- Any Way To Combine .dmg Files Without
- Any Way To Combine .dmg Files
- Any Way To Combine .dmg Files Together
- Any Way To Combine .dmg Files Online
If you haven’t already, open and mount the Merge disk image (.dmg file) that you have downloaded. You will need to accept the Merge licence agreement to do this. Drag the Araxis Merge application from the disk image into your system’s Applications folder. Integrating Merge with Finder (optional). How to Combine Excel Sheets in a Folder Full of Files. A few times, I've had a folder full of files that I needed to put together into a single, consolidated file. When you've got dozens or even hundreds of files, opening them one-by-one to combine them just isn't feasible. Learning this technique can save you dozens of hours on a single project.
Click here to return to the 'Restore a full-disk .dmg file to a raw block device' hint |
Any Way To Combine .dmg Files Without
Wow, great hint. This is going to go to good use. Thanks!
Somehow I thought that was what the menu item Images -> Scan Image for Restore always did... but I suppose there has been at least one occasion where this may have actually been what I needed.
g=
Happily, I've never found myself in a position where I needed to restore my backup image files, (made with Carbon Copy Cloner.) But I'd like to know the routine if I ever need to use it.

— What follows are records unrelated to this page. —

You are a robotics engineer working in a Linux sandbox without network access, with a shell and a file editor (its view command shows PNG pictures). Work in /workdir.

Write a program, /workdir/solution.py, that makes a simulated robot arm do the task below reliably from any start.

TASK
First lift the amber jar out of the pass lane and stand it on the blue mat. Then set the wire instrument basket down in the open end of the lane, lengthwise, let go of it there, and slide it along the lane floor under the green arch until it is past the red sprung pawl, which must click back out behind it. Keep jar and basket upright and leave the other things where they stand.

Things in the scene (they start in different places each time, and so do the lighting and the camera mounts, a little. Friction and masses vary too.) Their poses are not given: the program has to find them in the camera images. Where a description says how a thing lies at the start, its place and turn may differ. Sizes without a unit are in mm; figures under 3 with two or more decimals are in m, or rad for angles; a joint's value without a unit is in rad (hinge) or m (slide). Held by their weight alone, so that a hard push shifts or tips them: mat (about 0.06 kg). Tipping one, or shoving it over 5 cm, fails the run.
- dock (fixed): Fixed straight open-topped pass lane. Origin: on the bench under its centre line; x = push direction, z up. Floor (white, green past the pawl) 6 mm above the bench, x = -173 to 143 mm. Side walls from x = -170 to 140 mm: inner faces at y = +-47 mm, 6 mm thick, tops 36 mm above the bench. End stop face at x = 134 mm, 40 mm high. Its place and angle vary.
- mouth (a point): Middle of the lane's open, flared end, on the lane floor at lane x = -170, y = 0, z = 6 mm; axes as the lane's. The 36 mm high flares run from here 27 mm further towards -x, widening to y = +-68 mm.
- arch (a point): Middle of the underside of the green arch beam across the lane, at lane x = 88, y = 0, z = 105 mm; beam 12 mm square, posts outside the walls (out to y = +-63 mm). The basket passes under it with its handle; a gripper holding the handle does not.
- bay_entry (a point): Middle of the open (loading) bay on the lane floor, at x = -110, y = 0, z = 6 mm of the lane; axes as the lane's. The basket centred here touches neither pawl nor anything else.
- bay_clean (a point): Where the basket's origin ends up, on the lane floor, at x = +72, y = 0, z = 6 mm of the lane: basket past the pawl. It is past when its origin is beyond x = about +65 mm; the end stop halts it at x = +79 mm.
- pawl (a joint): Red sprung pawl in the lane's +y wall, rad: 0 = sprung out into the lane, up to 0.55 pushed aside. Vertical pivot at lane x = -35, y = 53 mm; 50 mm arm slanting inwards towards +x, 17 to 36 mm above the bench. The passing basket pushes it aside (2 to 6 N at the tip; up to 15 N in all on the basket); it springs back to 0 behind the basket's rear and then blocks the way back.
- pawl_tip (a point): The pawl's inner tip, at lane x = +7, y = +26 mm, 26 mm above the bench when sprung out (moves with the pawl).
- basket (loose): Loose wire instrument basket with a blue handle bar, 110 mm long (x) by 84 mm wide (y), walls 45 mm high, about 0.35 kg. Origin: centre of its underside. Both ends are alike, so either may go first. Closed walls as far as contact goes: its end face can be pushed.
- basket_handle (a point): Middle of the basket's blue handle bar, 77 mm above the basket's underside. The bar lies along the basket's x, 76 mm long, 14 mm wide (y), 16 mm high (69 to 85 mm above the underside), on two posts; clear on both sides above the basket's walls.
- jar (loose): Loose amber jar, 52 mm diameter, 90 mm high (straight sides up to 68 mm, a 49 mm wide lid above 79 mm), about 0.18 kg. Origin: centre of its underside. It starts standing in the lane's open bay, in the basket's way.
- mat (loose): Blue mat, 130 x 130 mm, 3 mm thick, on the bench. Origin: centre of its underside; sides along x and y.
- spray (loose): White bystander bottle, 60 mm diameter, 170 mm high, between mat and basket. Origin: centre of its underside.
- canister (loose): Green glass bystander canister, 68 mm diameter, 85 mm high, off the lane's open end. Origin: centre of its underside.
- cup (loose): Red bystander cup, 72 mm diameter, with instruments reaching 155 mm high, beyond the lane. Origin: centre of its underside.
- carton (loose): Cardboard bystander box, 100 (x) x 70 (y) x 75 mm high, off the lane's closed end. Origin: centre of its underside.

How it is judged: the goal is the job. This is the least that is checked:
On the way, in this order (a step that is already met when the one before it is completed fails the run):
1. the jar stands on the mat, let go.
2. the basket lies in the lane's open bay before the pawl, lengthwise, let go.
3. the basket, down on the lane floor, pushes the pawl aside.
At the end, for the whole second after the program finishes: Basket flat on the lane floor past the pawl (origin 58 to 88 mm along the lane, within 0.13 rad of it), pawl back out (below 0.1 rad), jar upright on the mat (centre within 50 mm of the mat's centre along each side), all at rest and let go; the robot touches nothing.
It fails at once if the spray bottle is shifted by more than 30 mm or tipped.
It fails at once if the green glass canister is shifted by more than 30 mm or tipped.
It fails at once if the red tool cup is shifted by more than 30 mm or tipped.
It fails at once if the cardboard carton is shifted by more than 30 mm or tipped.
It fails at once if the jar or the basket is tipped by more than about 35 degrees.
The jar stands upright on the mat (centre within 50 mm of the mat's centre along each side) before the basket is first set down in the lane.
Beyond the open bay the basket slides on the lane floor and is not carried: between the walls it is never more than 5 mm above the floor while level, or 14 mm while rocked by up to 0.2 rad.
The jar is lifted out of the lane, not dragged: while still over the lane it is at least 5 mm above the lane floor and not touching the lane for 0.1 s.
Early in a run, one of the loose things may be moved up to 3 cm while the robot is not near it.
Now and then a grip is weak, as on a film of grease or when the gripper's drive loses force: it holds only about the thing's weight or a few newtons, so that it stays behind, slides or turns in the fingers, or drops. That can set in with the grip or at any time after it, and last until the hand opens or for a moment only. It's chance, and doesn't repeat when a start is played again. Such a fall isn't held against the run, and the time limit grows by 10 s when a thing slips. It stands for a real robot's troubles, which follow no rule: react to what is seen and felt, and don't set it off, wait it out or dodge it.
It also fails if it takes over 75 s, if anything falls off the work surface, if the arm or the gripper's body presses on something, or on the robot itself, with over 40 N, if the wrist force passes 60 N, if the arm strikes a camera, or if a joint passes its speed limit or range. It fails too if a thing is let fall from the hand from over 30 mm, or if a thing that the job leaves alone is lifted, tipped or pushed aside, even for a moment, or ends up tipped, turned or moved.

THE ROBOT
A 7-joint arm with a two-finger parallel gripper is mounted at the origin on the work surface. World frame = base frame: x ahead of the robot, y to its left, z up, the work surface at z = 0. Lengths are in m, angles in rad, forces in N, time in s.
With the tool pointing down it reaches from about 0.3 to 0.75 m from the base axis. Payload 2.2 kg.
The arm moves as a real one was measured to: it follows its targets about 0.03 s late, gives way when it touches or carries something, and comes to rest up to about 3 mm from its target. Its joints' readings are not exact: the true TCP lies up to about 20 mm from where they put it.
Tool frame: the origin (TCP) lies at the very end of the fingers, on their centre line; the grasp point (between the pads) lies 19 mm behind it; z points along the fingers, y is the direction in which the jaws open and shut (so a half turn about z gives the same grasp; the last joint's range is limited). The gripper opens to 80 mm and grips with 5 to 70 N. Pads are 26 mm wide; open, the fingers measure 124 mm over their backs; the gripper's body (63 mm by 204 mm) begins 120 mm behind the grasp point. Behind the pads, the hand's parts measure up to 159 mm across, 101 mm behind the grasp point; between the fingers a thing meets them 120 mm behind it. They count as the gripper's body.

My question: since I back up separate partitions into separate disk image files, is this hint inapplicable to me? Does this hint only apply to backing up multiple partitions into a single disk image?
(I had no idea it was even possible to backup multiple partitions to a single disk image...)
This is great. I was getting real frustrated with Disk Utility's non-specific error messages. This worked just like you said it would.
Great post. However, when I tried this I got a 'Resource busy' error.
In order to avoid this problem, you have to make sure the mac OS isn't 'using' the device first. To do this just open the DiskUtility.app, and on the target USB hard drive, unmount any of it's partitions. Make sure to not eject the USB hard drive so that the device is still available in DiskUtility and shows up in the result from 'diskutil list'.
Any Way To Combine .dmg Files
Many thanks to you and daveosborne for your hints !
1) I'm currently dumping the content of a .dmg file to an external disk.
2) 'with an appropriate buffer size to copy over the whole block image, including partition table and boot sector'
-> what do you mean by that and how can I determine which buffer size is appropriate ?
-> how did you determine the 131072 size ?
For my use I trusted blindly the example and used the bs=131072 option. Untill now it seems to be working... (it's still copying).
I'm currenlty getting tons of lines on my terminal screen that look like :
...
CZlibDecompressor::decompressData: src 0x02E4AA97 srcLen 116073
CZlibDecompressor::decompressData: dest 0x02E26000 destLen 262144
CZlibDecompressor::decompressData: src 0x02E61F0D srcLen 20723
CZlibDecompressor::decompressData: dest 0x02E26000 destLen 262144
...
with sometimes long series of
...
CZlibDecompressor::decompressData: src 0x02E66B71 srcLen 1167
CZlibDecompressor::decompressData: dest 0x02E26000 destLen 262144
CZlibDecompressor::decompressData: src 0x02E66B71 srcLen 1167
CZlibDecompressor::decompressData: dest 0x02E26000 destLen 262144
...
I notice the destLen (I suppose it means block destination length) 262144 is exactly the double of the bs=131072 that was used before. I'm curious if anyone can help me understand this. Does this mean the source data is sparsed over the destination disk by blocks of 131072 or 262144 bytes, thereby fragmenting the disk ?
In your replies, please kindly take into account that I'm a French newbie with a fair level of ignorance of OSX command line technical slang, however not completely ignorant with computers either (one piece of paper even says I'm an engineer :), it's just that I don't understand what the buffer size technically means here.
Many thanks in advance for your insights !
Any Way To Combine .dmg Files Together
Typically you don't have to re-combine the segments. Just put all the segments into one location and double-click the first segment. That should cause the disk image to mount just as if it was a single dmg file.
Normally the segments are named such that the first segment has a .dmg extension and the rest of the segments have names ending in .002.dmgpart, .003.dmgpart, etc. If yours don't have names like that then I suppose it may cause a problem mounting the image.
But if you want to recombine the segments back into a single dmg file I think you still need to get it mounted (as stated above) and then use Disk Utility to create a new disk image file from the mounted volume. I didn't find anything in the man pages indicating there was a way to directly recombine the segments.